A key difference between humans and primates, and between primates and other mammals, is the size of our brains. Given the rapid increase, a Darwinian model would assume that there is considerable selective pressure for that increase. Therefore, genes that control brain size should show an excess of nonsynonymous mutations.

Kouprina et al., "Accelerated Evolution of the ASPM Gene Controlling Brain Size Begins Prior to Human Brain Expansion", PLoS Biol. 2004 May;2(5):E126. Epub 2004 Mar 23.

quote:
Primary microcephaly (MCPH) is a neurodevelopmental disorder characterized by global reduction in cerebral cortical volume. The microcephalic brain has a volume comparable to that of early hominids, raising the possibility that some MCPH genes may have been evolutionary targets in the expansion of the cerebral cortex in mammals and especially primates. Mutations in ASPM, which encodes the human homologue of a fly protein essential for spindle function, are the most common known cause of MCPH. Here we have isolated large genomic clones containing the complete ASPM gene, including promoter regions and introns, from chimpanzee, gorilla, orangutan, and rhesus macaque by transformation-associated recombination cloning in yeast. We have sequenced these clones and show that whereas much of the sequence of ASPM is substantially conserved among primates, specific segments are subject to high Ka/Ks ratios (nonsynonymous/synonymous DNA changes) consistent with strong positive selection for evolutionary change.
So we not only have a detailed prediction based on Darwinism (or, rather, on modern evolutionary biology), but the prediction was confirmed.

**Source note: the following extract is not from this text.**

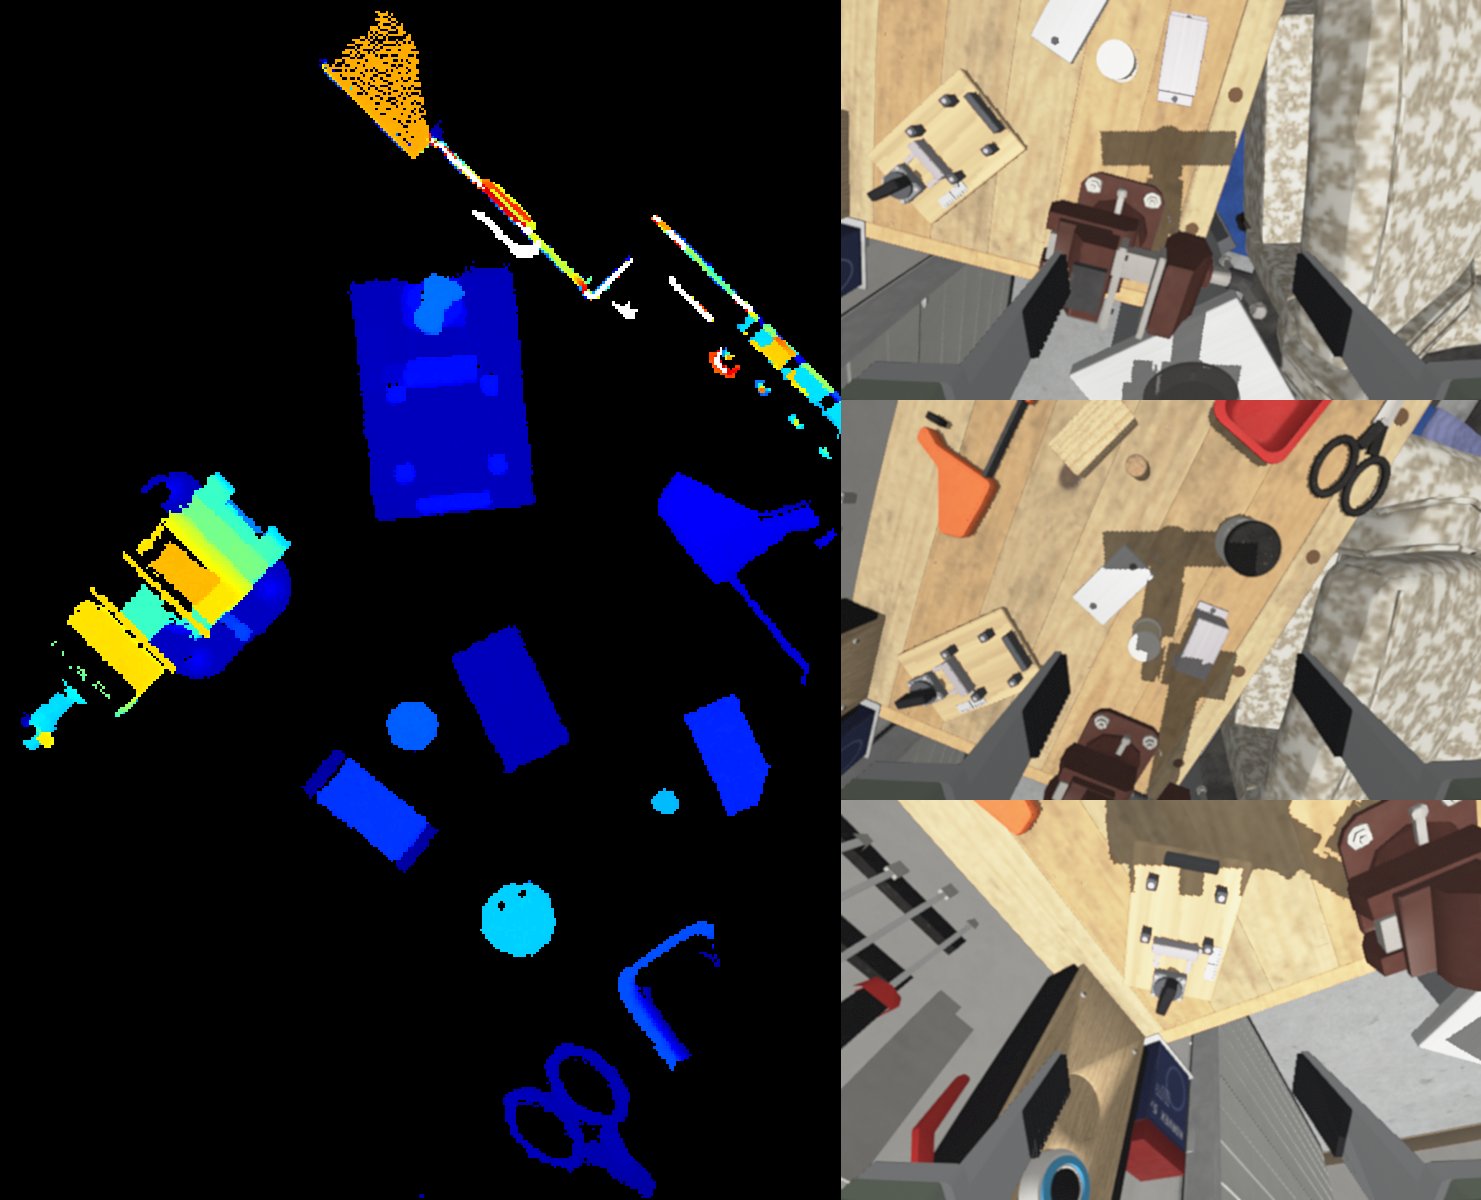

In fact, never finding molecular evidence of selective pressure would come very close to falsifying Darwinism. Unless a mechanism could be found that somehow prevents it, the Darwinian prediction is that genes under strong selective pressure must (in the stochastic sense of "must") accumulate nonsynonymous mutations faster than synonymous ones.

So there are Darwinian mechanisms at work during speciation, and these apparently lead to primary differentiating characteristics between species.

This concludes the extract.